Tracking changes to hooks in .git/hooks

Solution 1:

http://benjamin-meyer.blogspot.com/2008/10/git-hooks.html

Files in the .git/hooks directory are not part of the repository and so they are not tracked. A workaround is to have a git_hooks directory at the top of your repository like done in Arora and symlink .git/hooks to git_hooks whenever you clone. This way the hooks will be part of the project, under revision control and accessible to everyone.

Solution 2:

I realise this question is years old, but I feel this needs to be said for travellers like myself who wind up here: Hooks are not tracked by design! Brian's answer will work, but the deal with that is that you are effectively trusting everyone else you are working with to not put malicious code in the repository, which your hooks then execute without question; this is the very definition of a security hole.

Solution 3:

Reviving this old thread, you could have a separate version controlled directory which contains your hooks then use the git config core.hooksPath to target that directory.

Solution 4:

Modifying Brian's answer to take into account Philip's important point:

If you have any user with write access that creates a hook (say, post-commit) with '#!/bin/sh rm -rf ~' there goes your home directory. (Or maybe something more benign but still stupid.)
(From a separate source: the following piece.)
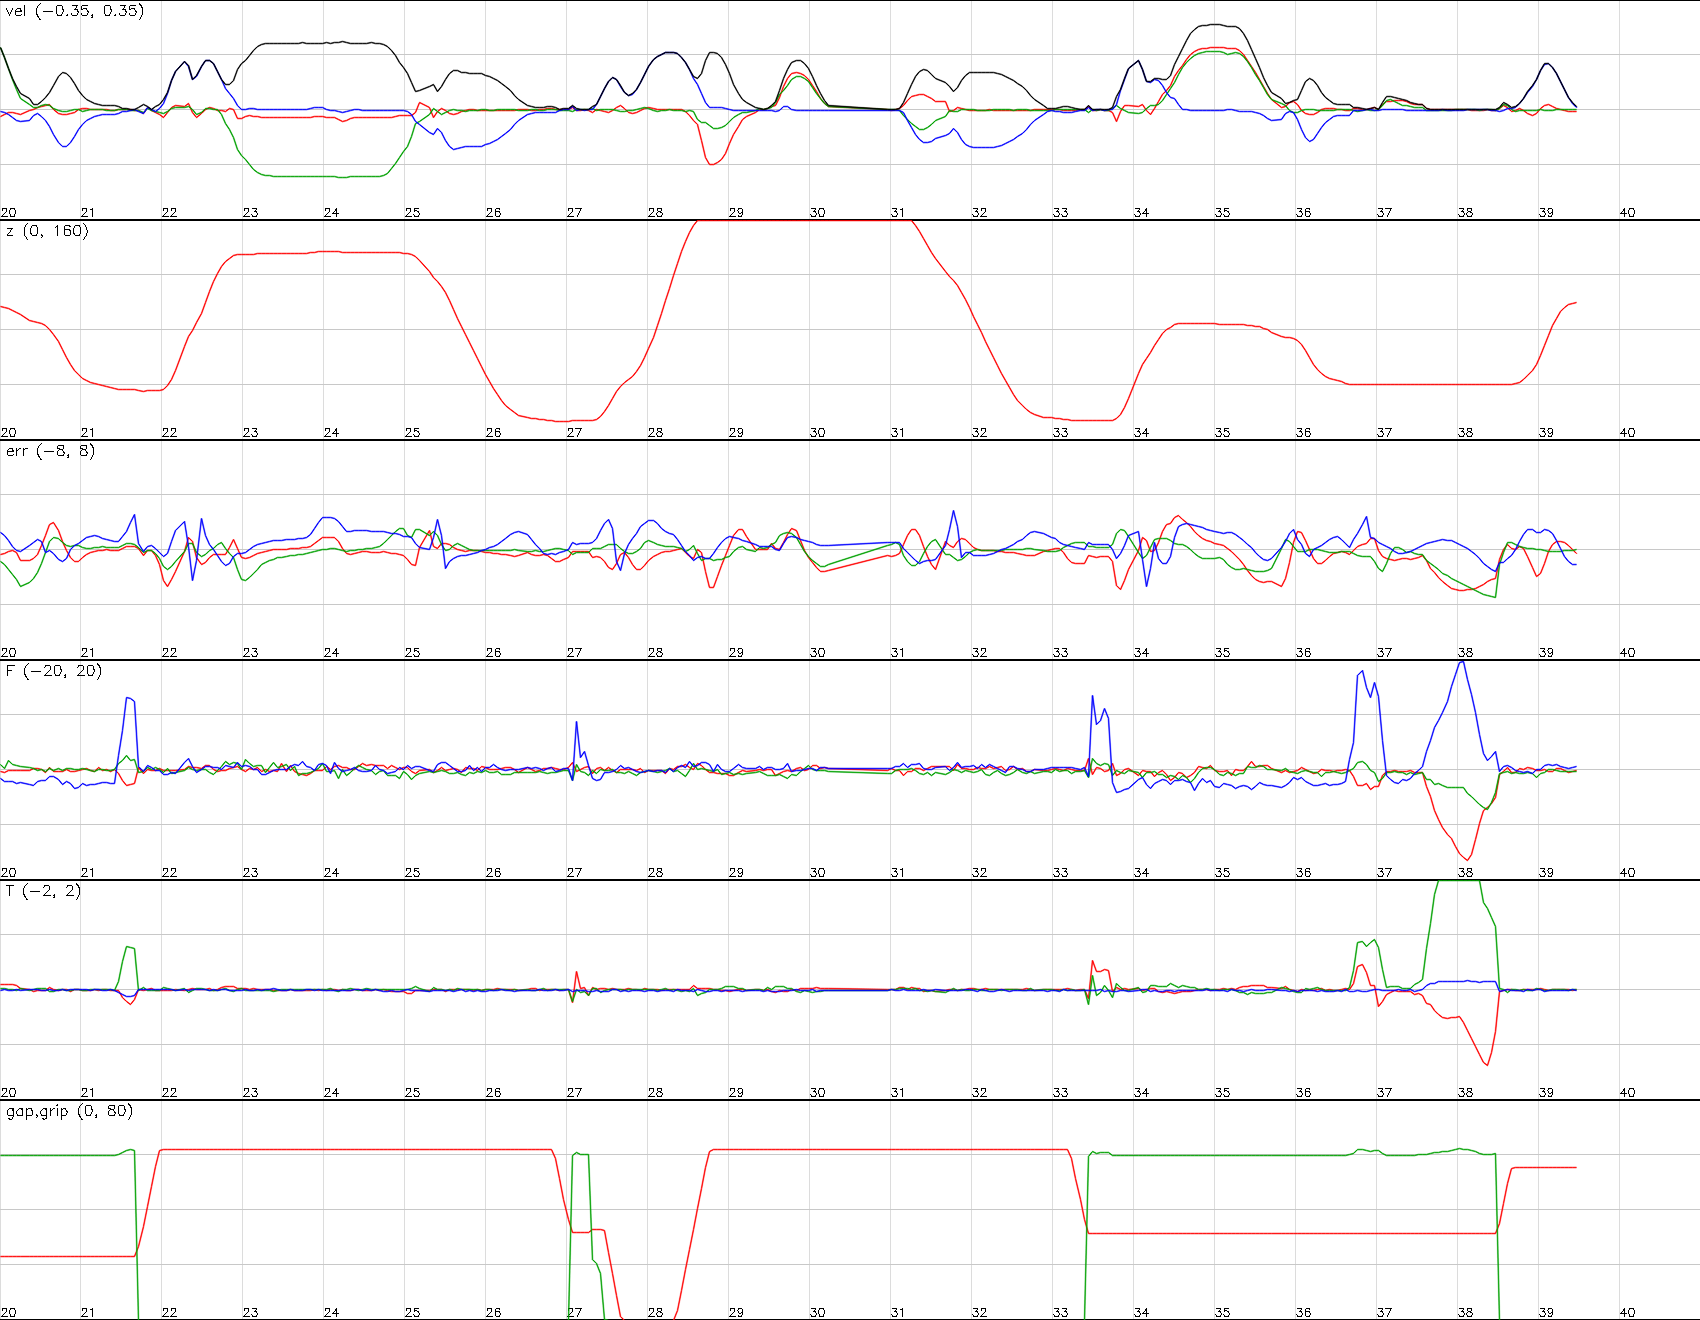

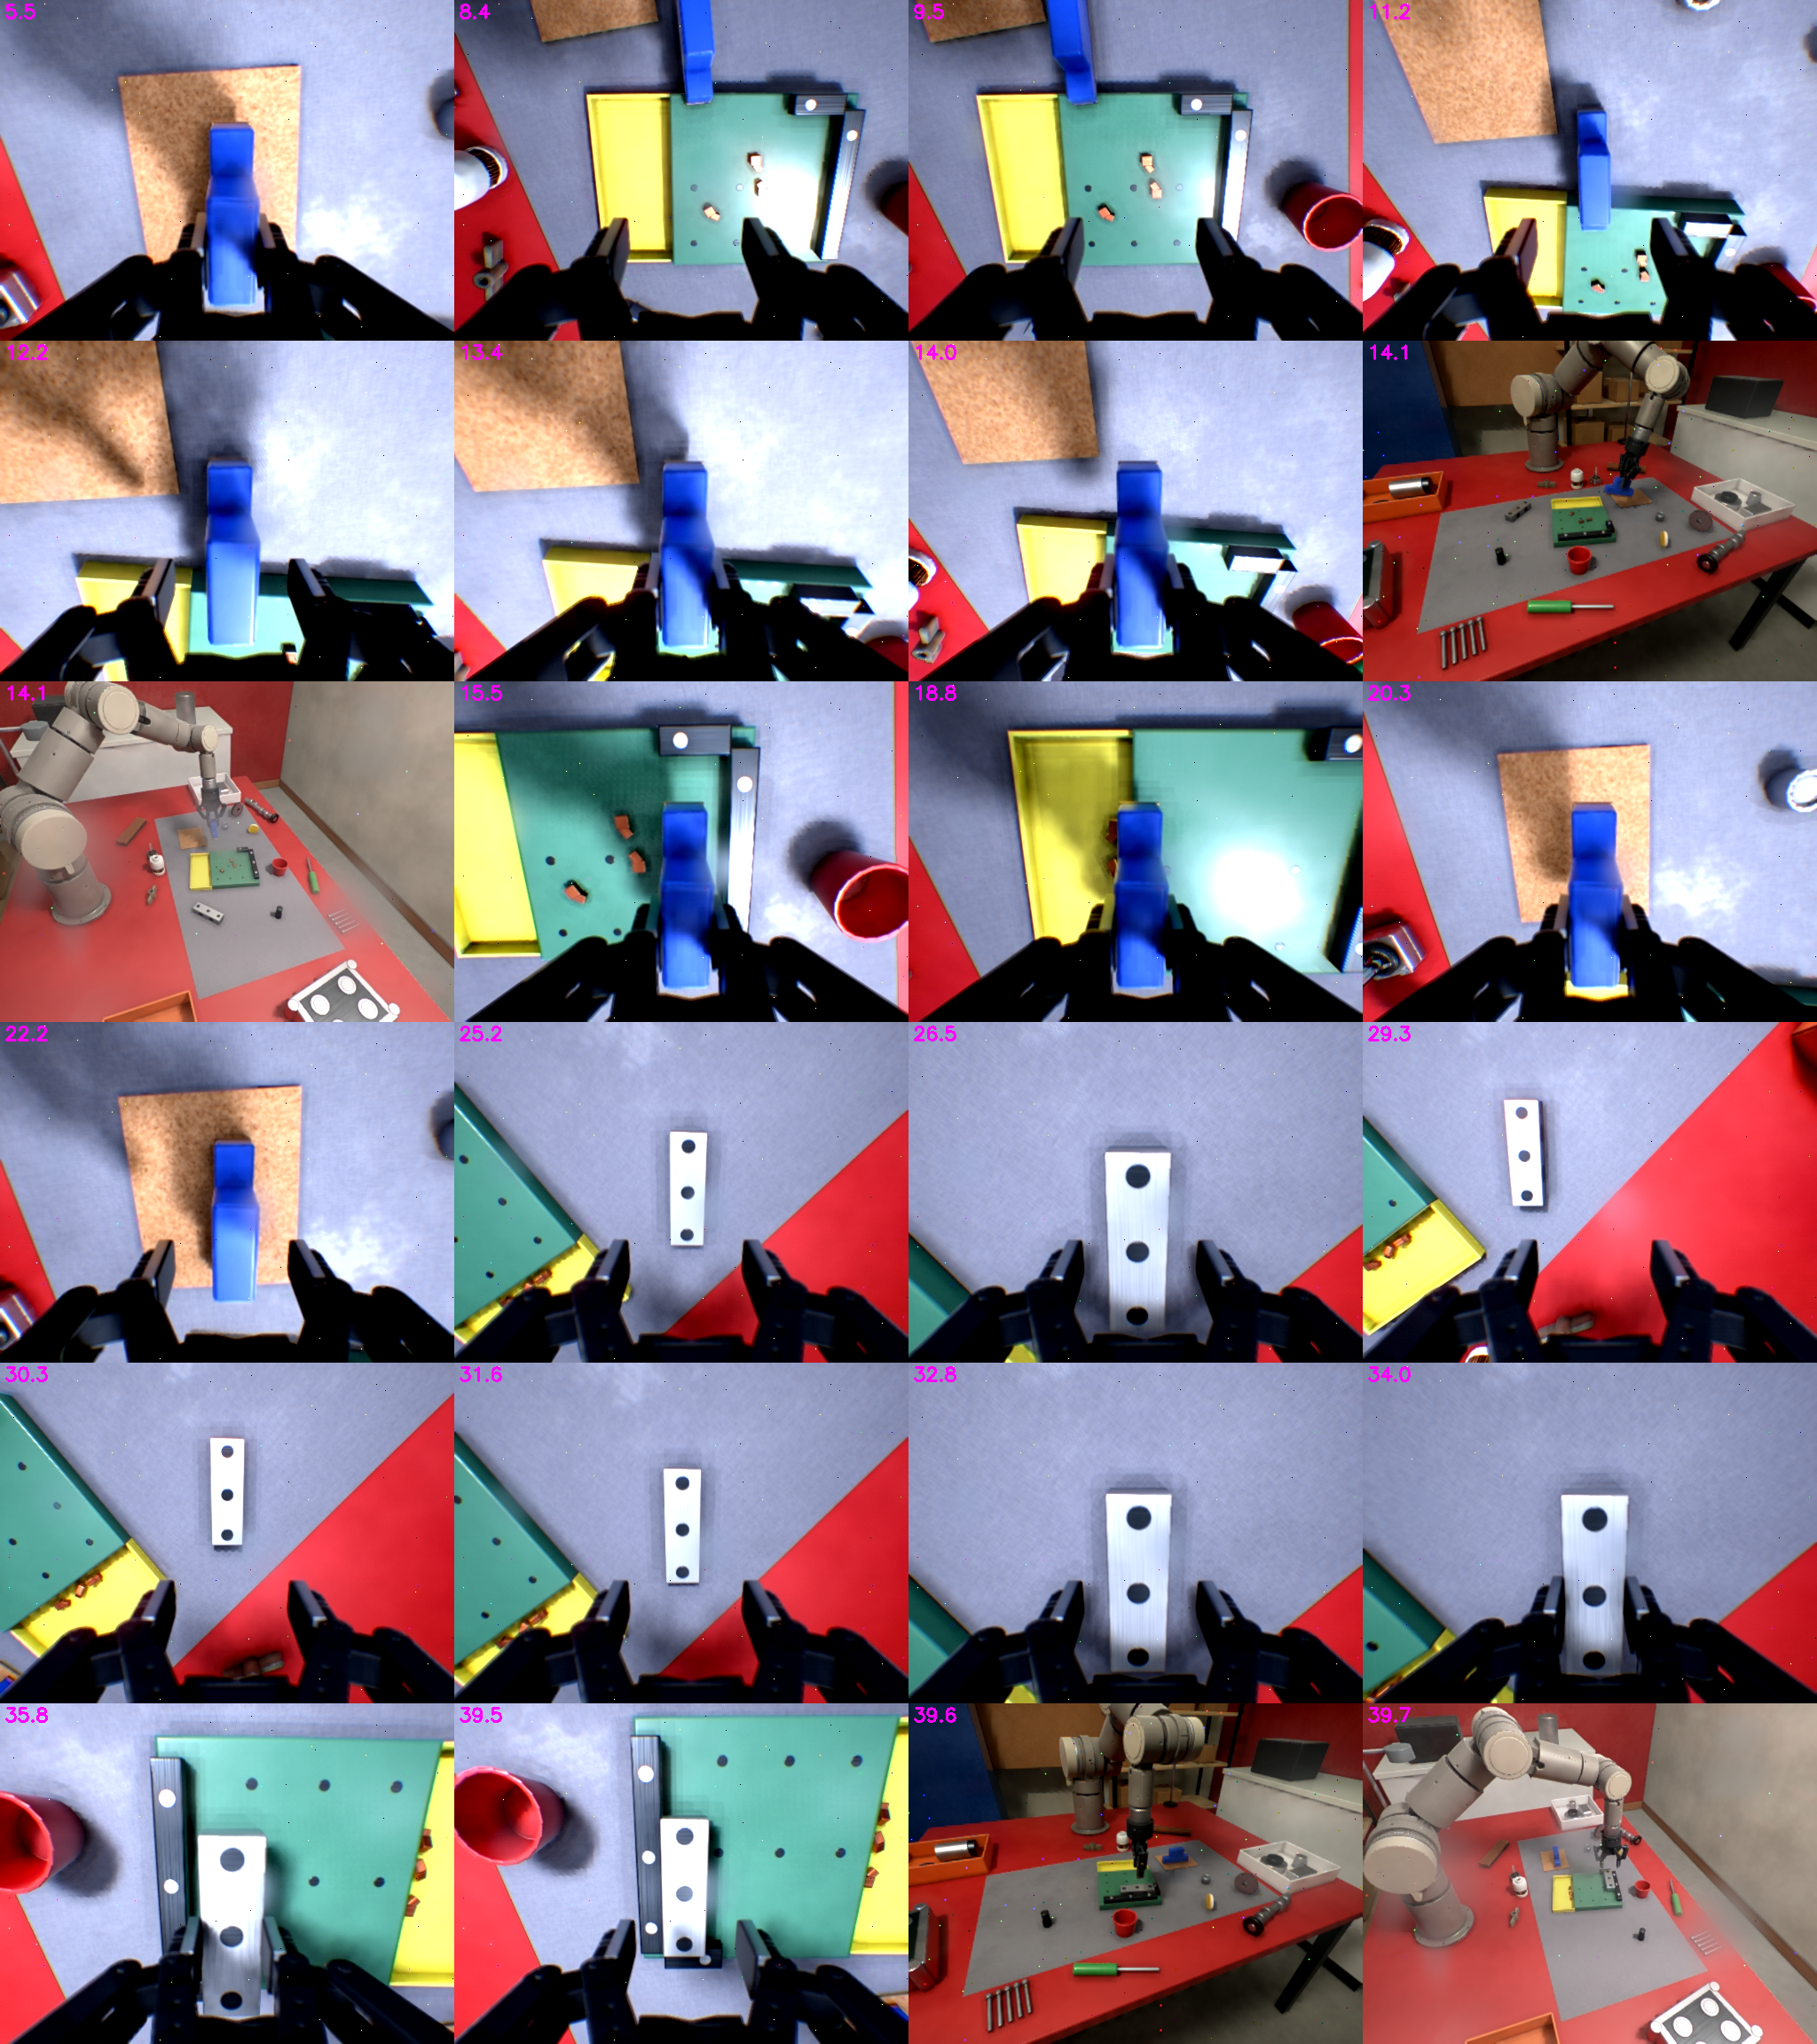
To protect against this, it would be best not to symlink the directory, but copy them manually to and from a git_hooks directory. Yes, you have to remember to manually copy theses files when you update them, but better than nothing, and still you don't give someone user-level access to commands on your machine.

UPDATE: As mentioned below, if you plan on changing your hooks a bunch, you could make a wrapper script which copies the files and then runs the commit. However automating a commit (with git add and inputting an automated message) is really messy. A better idea would be to have one of your hooks do the copy to this 'git_hooks' directory, before the commit. This way malicious user wouldn't be able to commit a file that will run on the next hook call.